The oxy played with the crippled animal for a while. Then he began to feed.

As the world recovered, so its changing conditions shaped its living inhabitants.

The mammals were beginning to experiment with new roles. The ancestors of the true carnivores, which would eventually include the dogs and cats, were still small, ferretlike animals, busy, opportunistic general feeders. But the oxyclaenus had begun to develop the specializations of mammalian predators to follow: vertical legs for sustained speed, strong permanent teeth anchored by double roots and with interlocking cusps designed to shred meat.

It was all part of an ancient pattern. All living things worked to stay alive. They took in nourishment, repaired themselves, grew, avoided predators.

No organism lived forever. The only way to counter the dreadful annihilation of death was reproduction. Through reproduction, genetic information about oneself was passed on to one’s offspring.

But no offspring was identical to its parents. At any moment each species contained the potential for much variation. But all organisms had to exist within a frame of habitability set by their environment — an environment, of weather, land, and living things, which they shaped in turn. As survival was sought with ruthless ferocity, the frame of the environment was filled up; every viable variation of a species that could find room to survive was expressed.

But room was at a premium. And competition for that room was relentless and unending. Many more offspring were born than could possibly survive. The struggle to exist was relentless. The losers were culled by starvation, predation, disease. Those slightly better adapted to their corner of the environment inevitably had a slightly better chance of winning the battle for survival than others — and therefore of passing on genetic information about themselves to subsequent generations.

But the environment could change, as climates adjusted, or as continents collided and species, mixed by migrations over land bridges, found themselves with novel neighbors. As the environment, of climate and of living things, changed, so the requirements of adaptation changed. But the principle of selection continued to operate.

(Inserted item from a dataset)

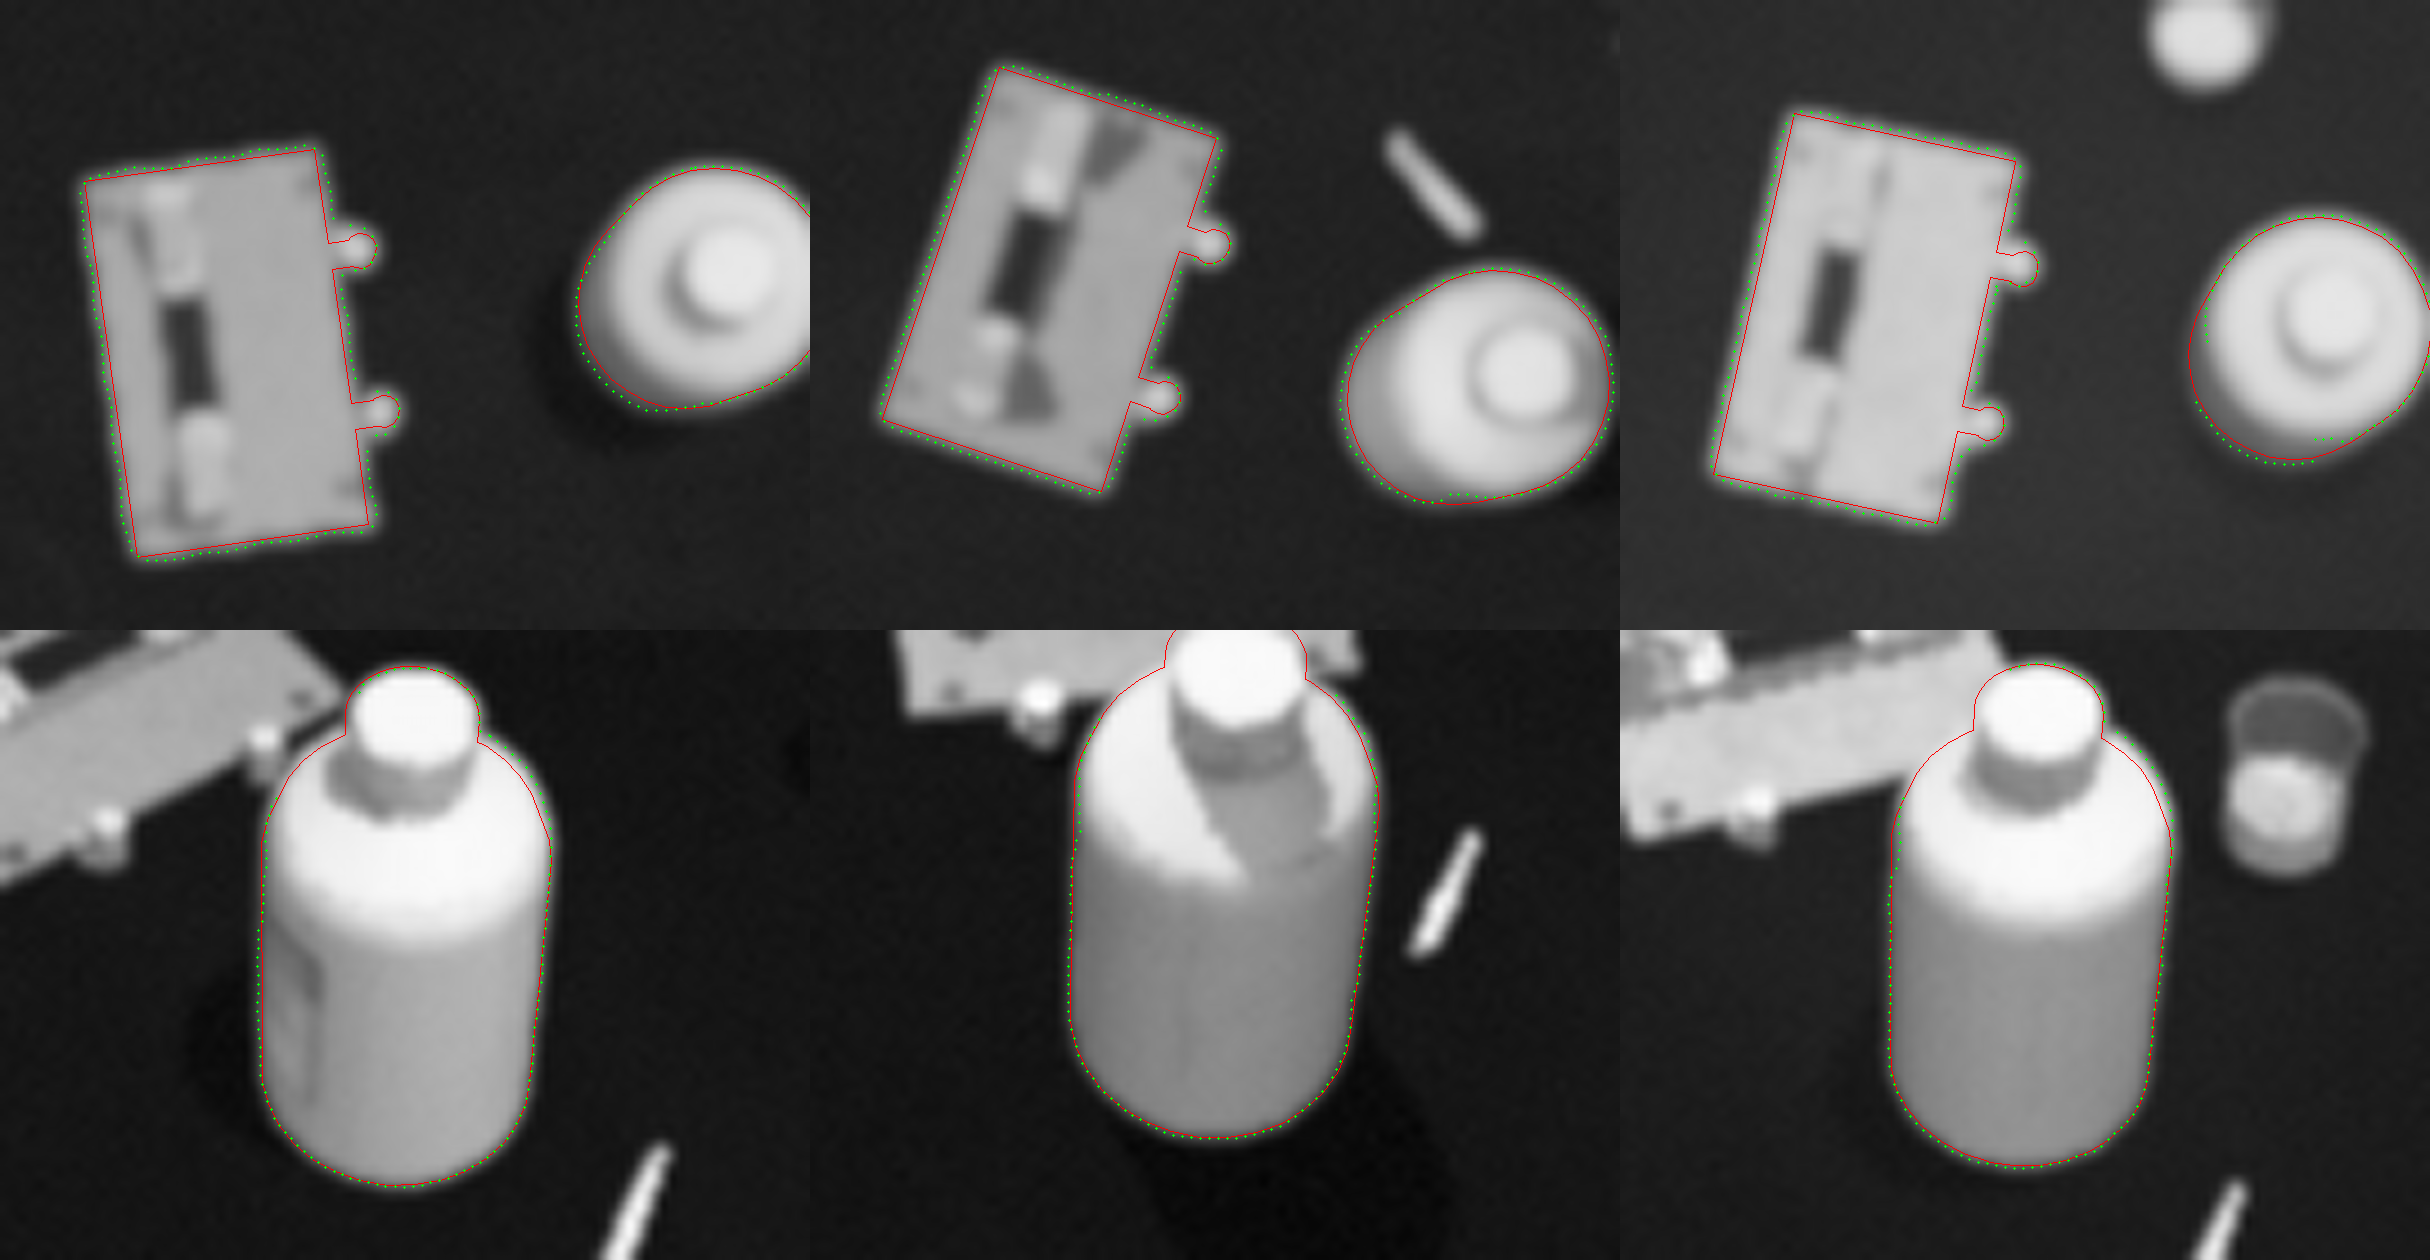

Thus, generation by generation, the populations of organisms tracked the changes in the world. All the variations of a species that worked in the new frame were selected for, and those that were no longer viable disappeared, sinking into the fossil record, or into oblivion altogether. Such turnovers were unending, a perpetual churn. As long as the "required" variation lay within the available genetic spectrum, the changes in the population could be rapid — as rapid as human breeders of domesticated animals and plants would find as they strove for their own ideas of perfection in the creatures in their power. But when the available variation ran out, the changes would stall, until a new mutation came along, a chance event caused, perhaps, by radiation effects, that opened up new possibilities for variation.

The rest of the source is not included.